Across the board, forwards (0.28) did better than the average pick at their position, while defensemen (-0.06) and goalies (-1.33) did worse. Generally, teams get more value out of picking forwards than any other position. Centers proved to be the best of all, with an average score of 1.33. In fact, every single other position – wingers, defensemen, and goalies – all had negative average scores because centers outperformed them by so much.

(...)

I broke the countries that had a good chunk of draftees into North America, the Russian Block (Russia, Belarus, and Yugoslavia), and Europe.

That's some very interesting stuff, thanks for doing all the dirty work. I've got a few comments, feel free to disregard if you think I'm being annoying.. they refer to the parts I quoted above:

1) the big negative score for Rajamaki points out a flaw in your methodology that can easily be corrected. I see a super easy but suboptimal correction (use median score instead of average score -- get rid of the effect of outliers on the average), and a slightly more complicated but better calculation of the expected score for each draft spot. I don't know about your background -- the shortest way to phrase my suggestion is: you should regress the average score on draft rank to obtain the predicted score at each spot, and then use that predicted score (instead of the 'real' average score) to calculate "difference". If that makes no sense I can rewrite this in plain English.

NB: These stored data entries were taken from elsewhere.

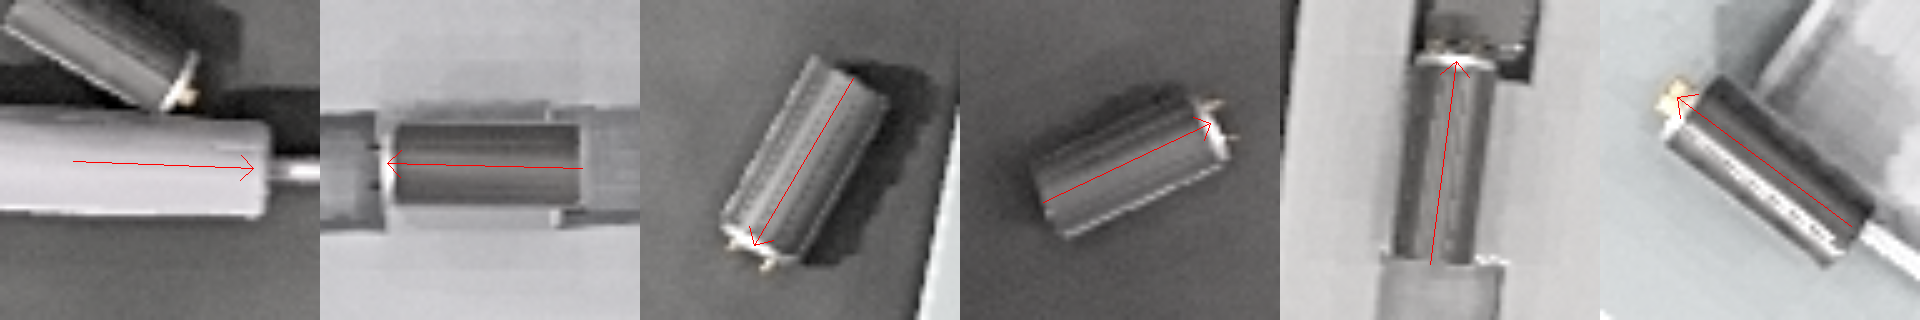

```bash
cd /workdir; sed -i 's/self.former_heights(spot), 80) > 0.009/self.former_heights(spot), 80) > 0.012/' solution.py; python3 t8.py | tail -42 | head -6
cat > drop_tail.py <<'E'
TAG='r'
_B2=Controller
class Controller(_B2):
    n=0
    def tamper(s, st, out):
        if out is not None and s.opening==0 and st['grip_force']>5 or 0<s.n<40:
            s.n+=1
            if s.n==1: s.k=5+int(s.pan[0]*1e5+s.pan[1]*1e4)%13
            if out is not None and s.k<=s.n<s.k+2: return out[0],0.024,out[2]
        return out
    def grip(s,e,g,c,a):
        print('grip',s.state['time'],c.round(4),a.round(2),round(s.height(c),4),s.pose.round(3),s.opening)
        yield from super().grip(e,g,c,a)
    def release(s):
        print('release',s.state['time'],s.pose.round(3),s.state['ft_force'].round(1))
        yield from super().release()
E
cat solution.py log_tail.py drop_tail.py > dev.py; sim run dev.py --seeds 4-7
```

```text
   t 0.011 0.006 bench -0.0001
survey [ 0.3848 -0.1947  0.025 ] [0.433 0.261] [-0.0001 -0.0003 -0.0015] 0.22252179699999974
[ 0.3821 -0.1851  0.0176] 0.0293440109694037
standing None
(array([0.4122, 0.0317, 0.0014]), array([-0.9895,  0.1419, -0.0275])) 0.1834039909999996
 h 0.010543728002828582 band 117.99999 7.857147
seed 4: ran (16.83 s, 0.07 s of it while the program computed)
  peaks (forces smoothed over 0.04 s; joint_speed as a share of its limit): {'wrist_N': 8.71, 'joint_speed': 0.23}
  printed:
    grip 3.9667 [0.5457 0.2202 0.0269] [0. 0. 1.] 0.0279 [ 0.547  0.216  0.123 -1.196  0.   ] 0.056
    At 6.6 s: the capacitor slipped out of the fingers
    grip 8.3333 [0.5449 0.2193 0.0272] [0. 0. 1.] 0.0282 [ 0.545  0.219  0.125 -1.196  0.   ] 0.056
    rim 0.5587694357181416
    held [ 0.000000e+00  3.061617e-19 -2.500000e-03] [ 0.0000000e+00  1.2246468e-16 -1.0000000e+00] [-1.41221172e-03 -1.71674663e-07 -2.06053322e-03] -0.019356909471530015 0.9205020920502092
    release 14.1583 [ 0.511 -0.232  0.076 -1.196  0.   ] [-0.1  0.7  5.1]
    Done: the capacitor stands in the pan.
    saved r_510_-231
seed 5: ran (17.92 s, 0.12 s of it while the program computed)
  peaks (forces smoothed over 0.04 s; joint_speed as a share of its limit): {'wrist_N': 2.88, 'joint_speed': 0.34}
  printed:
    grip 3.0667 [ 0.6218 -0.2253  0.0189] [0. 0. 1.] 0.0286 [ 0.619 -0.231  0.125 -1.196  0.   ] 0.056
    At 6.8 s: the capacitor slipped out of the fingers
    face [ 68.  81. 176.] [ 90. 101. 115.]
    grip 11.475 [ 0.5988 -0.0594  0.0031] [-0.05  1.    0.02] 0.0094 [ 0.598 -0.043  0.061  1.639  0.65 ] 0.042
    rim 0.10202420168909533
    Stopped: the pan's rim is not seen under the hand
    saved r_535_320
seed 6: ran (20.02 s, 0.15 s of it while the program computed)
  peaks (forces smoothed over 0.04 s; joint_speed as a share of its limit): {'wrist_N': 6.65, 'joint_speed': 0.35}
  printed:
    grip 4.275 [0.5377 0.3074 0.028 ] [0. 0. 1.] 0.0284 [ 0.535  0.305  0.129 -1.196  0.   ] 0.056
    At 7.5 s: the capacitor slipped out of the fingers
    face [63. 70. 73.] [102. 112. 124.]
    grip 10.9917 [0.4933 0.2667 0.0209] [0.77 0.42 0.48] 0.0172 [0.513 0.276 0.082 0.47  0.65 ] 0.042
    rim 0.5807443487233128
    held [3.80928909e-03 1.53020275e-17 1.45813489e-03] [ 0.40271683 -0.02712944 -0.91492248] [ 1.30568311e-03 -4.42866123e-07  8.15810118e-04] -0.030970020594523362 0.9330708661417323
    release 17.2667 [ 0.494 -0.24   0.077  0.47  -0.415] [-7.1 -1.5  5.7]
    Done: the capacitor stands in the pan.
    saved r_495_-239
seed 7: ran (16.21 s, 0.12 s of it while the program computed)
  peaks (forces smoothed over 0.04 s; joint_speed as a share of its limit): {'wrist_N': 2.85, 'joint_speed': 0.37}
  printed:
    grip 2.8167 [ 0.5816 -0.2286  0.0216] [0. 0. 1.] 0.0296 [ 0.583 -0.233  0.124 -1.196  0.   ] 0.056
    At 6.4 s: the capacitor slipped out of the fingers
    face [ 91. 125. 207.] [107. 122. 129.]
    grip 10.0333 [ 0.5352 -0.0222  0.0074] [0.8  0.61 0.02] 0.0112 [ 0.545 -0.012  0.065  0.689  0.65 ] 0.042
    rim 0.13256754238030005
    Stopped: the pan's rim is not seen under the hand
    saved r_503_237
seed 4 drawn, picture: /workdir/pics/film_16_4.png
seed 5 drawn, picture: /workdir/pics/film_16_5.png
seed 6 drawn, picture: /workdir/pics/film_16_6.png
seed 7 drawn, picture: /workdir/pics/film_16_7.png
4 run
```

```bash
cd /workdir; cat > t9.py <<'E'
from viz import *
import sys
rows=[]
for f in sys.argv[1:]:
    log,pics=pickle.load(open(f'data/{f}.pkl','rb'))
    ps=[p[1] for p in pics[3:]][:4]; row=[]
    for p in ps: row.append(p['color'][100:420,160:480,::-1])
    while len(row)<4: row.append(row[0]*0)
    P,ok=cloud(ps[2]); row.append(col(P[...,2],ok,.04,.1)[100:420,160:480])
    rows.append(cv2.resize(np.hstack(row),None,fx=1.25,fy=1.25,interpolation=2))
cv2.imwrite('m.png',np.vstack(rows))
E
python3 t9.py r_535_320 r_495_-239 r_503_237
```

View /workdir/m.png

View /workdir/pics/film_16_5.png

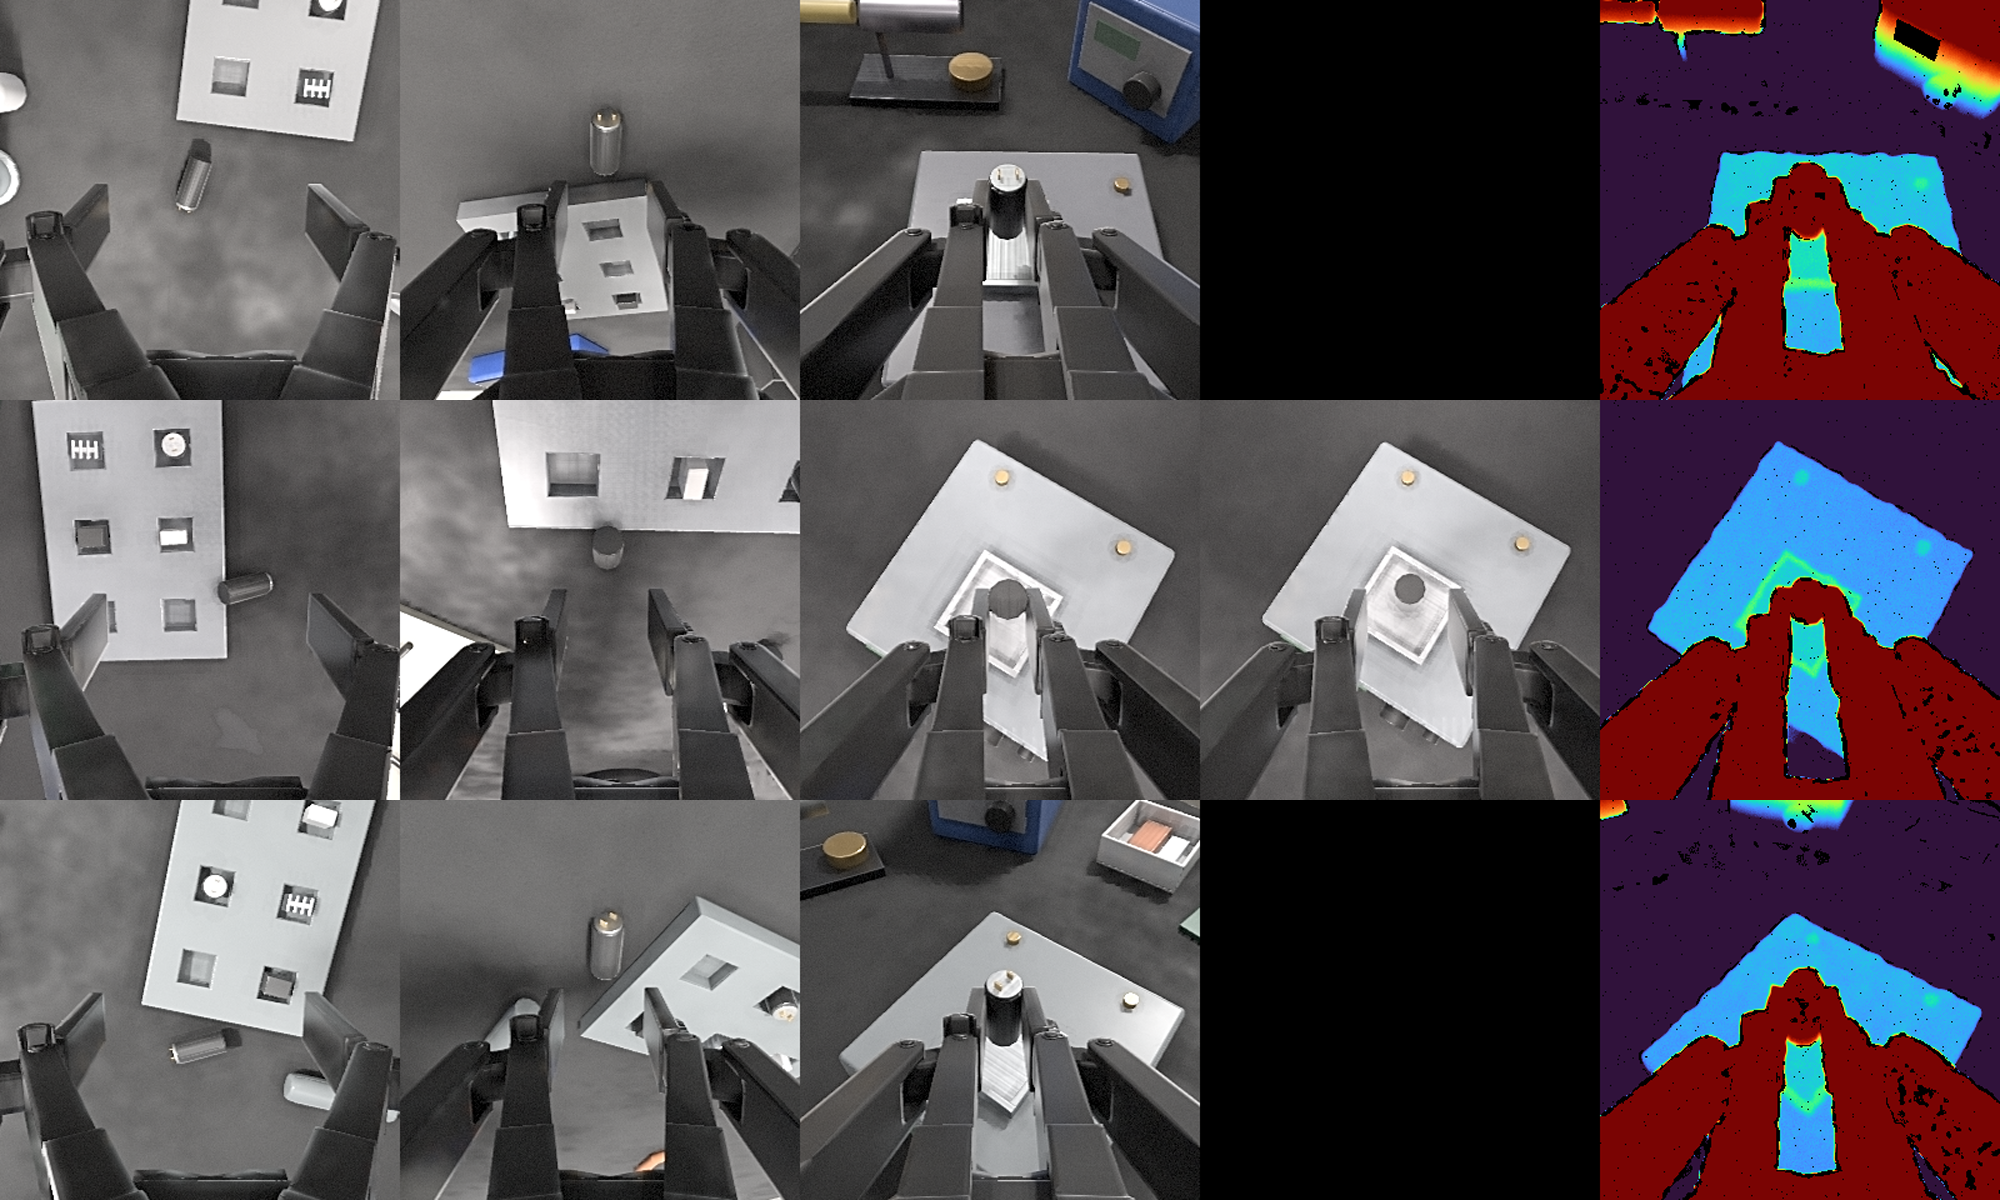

2) unless I've misunderstood what you've done, IMO your positional analysis only points out a flaw in your formula for skaters: centers get more points/game on average than wingers or d-men. I wouldn't translate that as "getting more value out of drafting centers".

that said, you could use that info to dissect team performance in a different way, with a 'position-neutral' team score.. i.e. right now a good team score is either due to drafting good players, drafting more forwards and less goalies, or both. you could re-weight each team score and get some theoretical score the team would have achieved if it had drafted X forwards, Y d-men and Z goalies (X,Y,Z being league averages over 98-07 not actuals for that team).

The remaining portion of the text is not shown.